Sunday, August 31, 2014
When your band features Paul Rodgers (Free, Bad Company, Queen), Simon Kirke (Free, Bad Company), and Andy Fraser (Free, John Mayall and the Bluesbreakers), it has to be good. Add some brilliant guitar from the late Paul Kossoff and you have a great band.
This is one of those albums that probably shows that the list we're working from comes from England. "Fire and Water" cracked the top 20 in the US, but in England it soared to #2. The album contains solid songs, but most people will probably recognize only the monster hit "All Right Now." But then, that's not a bad song to anchor your record.
"Fire and Water" is loaded with well-performed British blues rock, with solid bass, drums, and guitar, but what makes it for me are Rodgers' vocals. It can easily be argued that he belongs in the top ranks of any lists of best rock and roll vocalists. He was the voice of both Free and Bad Company, and, most recently, Queen.
For me, the highlights of this album are "All Right Now" (of course) and the blues ballad "Heavy Load."
Today, this album sounds very 1970, but that's not a bad thing. As we've seen on this blog, it was a good year. If I were to compile my own best of 1970, I'd probably include this record, but it wouldn't top my list. Still, it's good, solid rock with a blues base and one of rock's premier singers. An enjoyable listen, to be sure.

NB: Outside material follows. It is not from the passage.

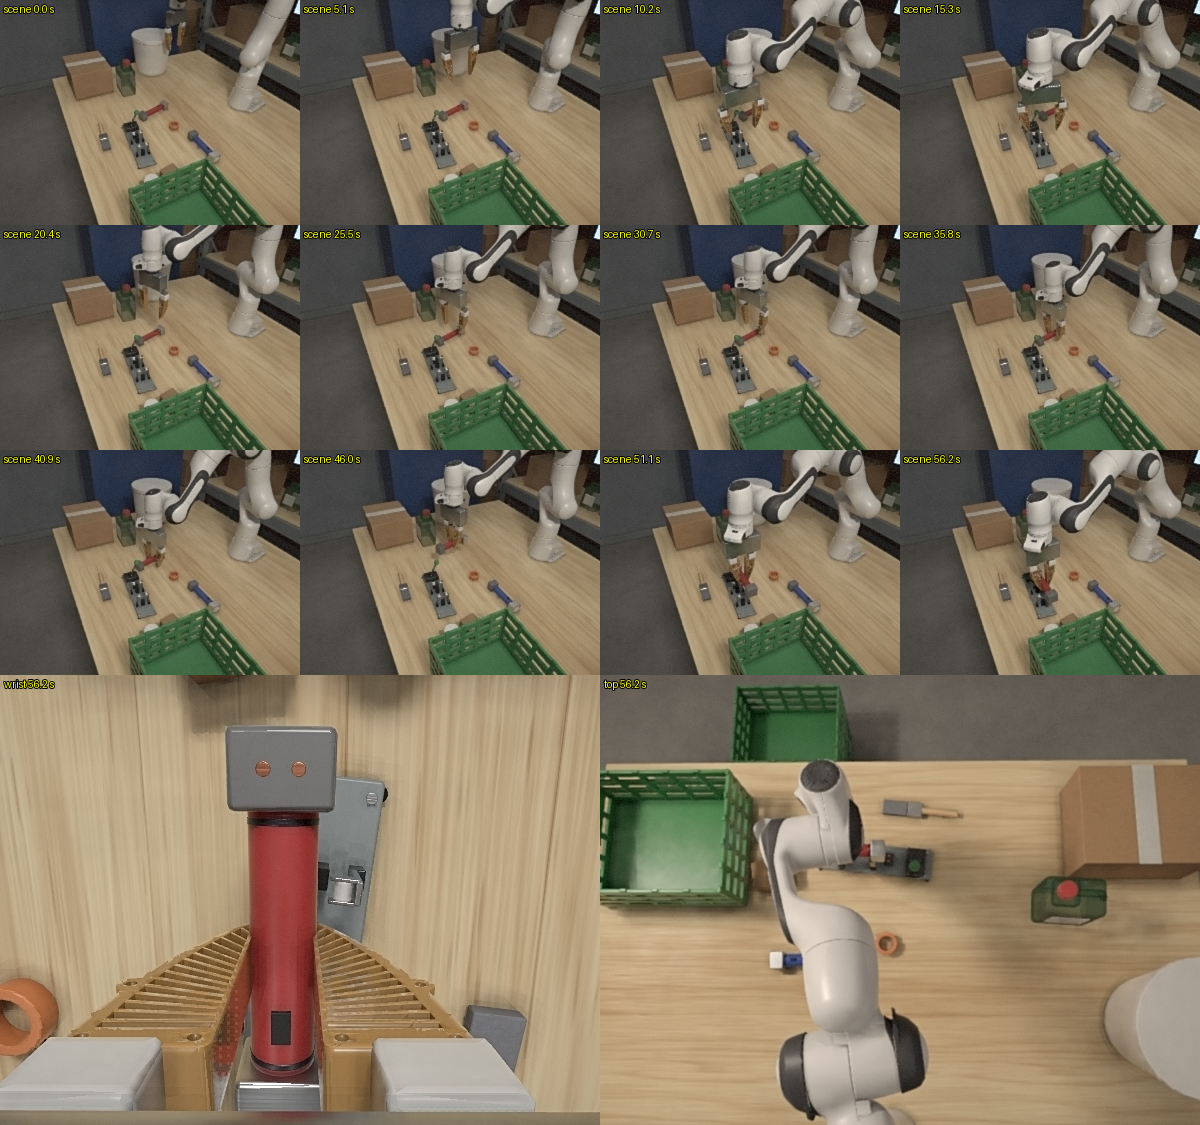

The name Free didn't initially ring a bell, but when I discovered they were the band that did "All Right Now," I realized that I guess I'd known of them (well, that song) so I was pretty interested in hearing some more stuff by them, especially after I found out that Paul Rodgers fronted the band.
The title track, "Fire and Water" is a great song to kick off the record. Its upbeat blues-rock sound makes you want to play along on air guitar. "Mr. Big" is another awesome jam that people should check out. No wonder the band Mr. Big named themselves after that song.
Obviously, "All Right Now" is the hit from this record. It deserved to be a hit, as it's probably the most single-friendly song on here. It's a fun song and you can't help but feel the positive vibes it exudes. It'll cheer you right up and keep you singing along long after the song is over.
This wasn't a bad album by any means, but it definitely is one of those albums that's only book-ended with great songs, has one or two goodies in the middle, and then the rest are pretty forgettable. This seems like a pretty typical trend I'm starting to notice for albums around this era.
"Workingman's Dead" is my second favorite Grateful Dead album, and one that I'd consider essential to music collectors. Later in the year, they released "American Beauty," one of my desert island records, but this album is equally strong and was one of many left turns the band took as their sound evolved and changed.
Starting with the iconic "Uncle John's Band" and ending with the brilliant "Casey Jones," the album is, as Jerry Garcia said, influenced by the sound of their friends Crosby, Stills, and Nash, which explains the vocal harmonies heard on several songs, a new element of the Dead's sound. Not what the uninitiated expect from a legendary jam band.
One of the things I really like about this record is its folksy feel and mellow harmonies. I guess that's two things. Whatever. I was never good at math. Listen, for example, to the bluegrass-rock of "Cumberland Blues." Banjos, harmonies, and an upbeat mood despite dark, sad lyrics. Great song. Much of the album is like that. Gentle, friendly tunes with a dark underbelly. This is not simple stuff.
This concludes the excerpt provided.